Затем дон Мануэль извлек из мешка оба изваяния и, с досадой осмотрев их, принялся месить глину и лепить очередную фигуру. Эта статуя также напоминала молодого человека, но у него были изящные черты и влюбленный взгляд Алианоры.

Мануэль признался, что, безусловно, доволен, но, даже при этом, не совсем узнал в ней фигуру, которую мечтал создать, и из этого, по его словам, он заключил, что любовь для него не самое главное.

Алианоре изваяние вообще не понравилось.

— Сделать мою статую, — заметила она, — было бы весьма милым комплиментом. Но когда ты начинаешь вольно обращаться с моими чертами лица, словно они тебя не удовлетворяют, и смешивать их с собственными, пока не получается некий молодой человек, похожий на нас обоих, это не комплимент. Наоборот, это с твоей стороны форменный эгоизм.

— Вероятно, если вдуматься, я — эгоист. Но в любом случае я — Мануэль.





— Дорогой, — сказала она, — вовсе не подобает человеку, который помолвлен с принцессой и вскоре станет повелителем Прованса и королем Арля, как только я избавляюсь от отца, вечно копаться в жидкой грязи.

— Я это отлично знаю, — ответил Мануэль, — но тем не менее на меня наложен гейс — исполнить волю покойной матери и создать самую восхитительную и значительную фигуру на свете. Хотя повторяю тебе, Алианора, твой замысел отравить отца, как только мы поженимся, по ряду причин кажется мне неблагоразумным. Я не спешу стать королем Альским, а по сути, вообще не уверен, хочу ли я быть королем, поскольку мой гейс важнее.

— Милый мой, я очень тебя люблю, но моя любовь не закрывает мне глаза на одно обстоятельство: неважно, какие у тебя таланты в колдовстве, в бытовых вопросах ты являешься безнадежно непрактичным человеком. Предоставь это дело мне, и я все устрою со всем уважением к приличиям.

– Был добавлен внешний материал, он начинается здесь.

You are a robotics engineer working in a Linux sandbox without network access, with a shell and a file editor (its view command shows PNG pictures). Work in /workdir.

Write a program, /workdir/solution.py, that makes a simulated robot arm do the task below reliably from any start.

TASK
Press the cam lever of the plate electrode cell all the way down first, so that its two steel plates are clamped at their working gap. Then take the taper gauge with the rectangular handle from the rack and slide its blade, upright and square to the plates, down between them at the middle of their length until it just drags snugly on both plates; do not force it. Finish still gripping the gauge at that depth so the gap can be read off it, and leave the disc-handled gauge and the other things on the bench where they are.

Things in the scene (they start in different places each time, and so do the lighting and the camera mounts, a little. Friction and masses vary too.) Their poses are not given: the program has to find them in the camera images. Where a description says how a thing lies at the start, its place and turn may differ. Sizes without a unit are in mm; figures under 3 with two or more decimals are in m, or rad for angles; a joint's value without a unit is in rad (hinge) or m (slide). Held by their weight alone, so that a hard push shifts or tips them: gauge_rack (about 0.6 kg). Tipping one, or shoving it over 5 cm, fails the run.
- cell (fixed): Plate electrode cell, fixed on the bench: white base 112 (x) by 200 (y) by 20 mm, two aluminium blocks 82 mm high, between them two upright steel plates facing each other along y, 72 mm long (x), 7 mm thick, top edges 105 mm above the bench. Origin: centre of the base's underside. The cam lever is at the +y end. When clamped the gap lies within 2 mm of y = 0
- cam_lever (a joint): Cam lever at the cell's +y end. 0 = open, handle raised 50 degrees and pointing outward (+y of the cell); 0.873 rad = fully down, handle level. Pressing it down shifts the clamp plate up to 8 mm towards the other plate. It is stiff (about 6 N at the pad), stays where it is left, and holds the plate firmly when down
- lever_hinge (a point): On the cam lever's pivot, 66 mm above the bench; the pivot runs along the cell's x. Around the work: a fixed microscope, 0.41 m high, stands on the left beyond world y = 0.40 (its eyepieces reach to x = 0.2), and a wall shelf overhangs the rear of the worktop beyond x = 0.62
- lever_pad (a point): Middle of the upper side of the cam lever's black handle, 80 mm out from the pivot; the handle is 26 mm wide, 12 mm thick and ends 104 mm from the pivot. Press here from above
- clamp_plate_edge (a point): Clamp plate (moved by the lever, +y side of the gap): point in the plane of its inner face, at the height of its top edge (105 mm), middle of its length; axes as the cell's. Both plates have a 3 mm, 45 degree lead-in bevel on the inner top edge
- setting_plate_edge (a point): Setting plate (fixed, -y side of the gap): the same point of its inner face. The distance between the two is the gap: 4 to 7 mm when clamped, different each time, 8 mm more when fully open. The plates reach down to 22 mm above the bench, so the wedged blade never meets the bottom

— Ох, а разве следует сохранять приличия даже в таких вопросах, как отцеубийство?

— А как же! Отцу больше подойдет, если он умрет от несварения желудка. Люди будут подозревать беднягу во всех прегрешениях, если станет известно, что его собственная дочь не могла с ним поладить. Во всяком случае, мой милый, я решила, что, поскольку, к большому счастью, у отца нет сыновей, ты станешь королем Арльским до конца наступившего года.

— Нет, ведь я — Мануэль, а для меня больше значит быть Мануэлем, чем королем Арльским, графом Провансским, сенешалем Экса, Бриньоля, Грасса, Массилии, Драгиньяна, и прочее, и прочее.

— Ах, таким пренебрежением к своим истинным интересам ты разбиваешь мне сердце! А все из-за трех отвратительных изваяний, которые ты ставишь выше, чем древний трон Босона и Ротбольда, и гораздо выше меня!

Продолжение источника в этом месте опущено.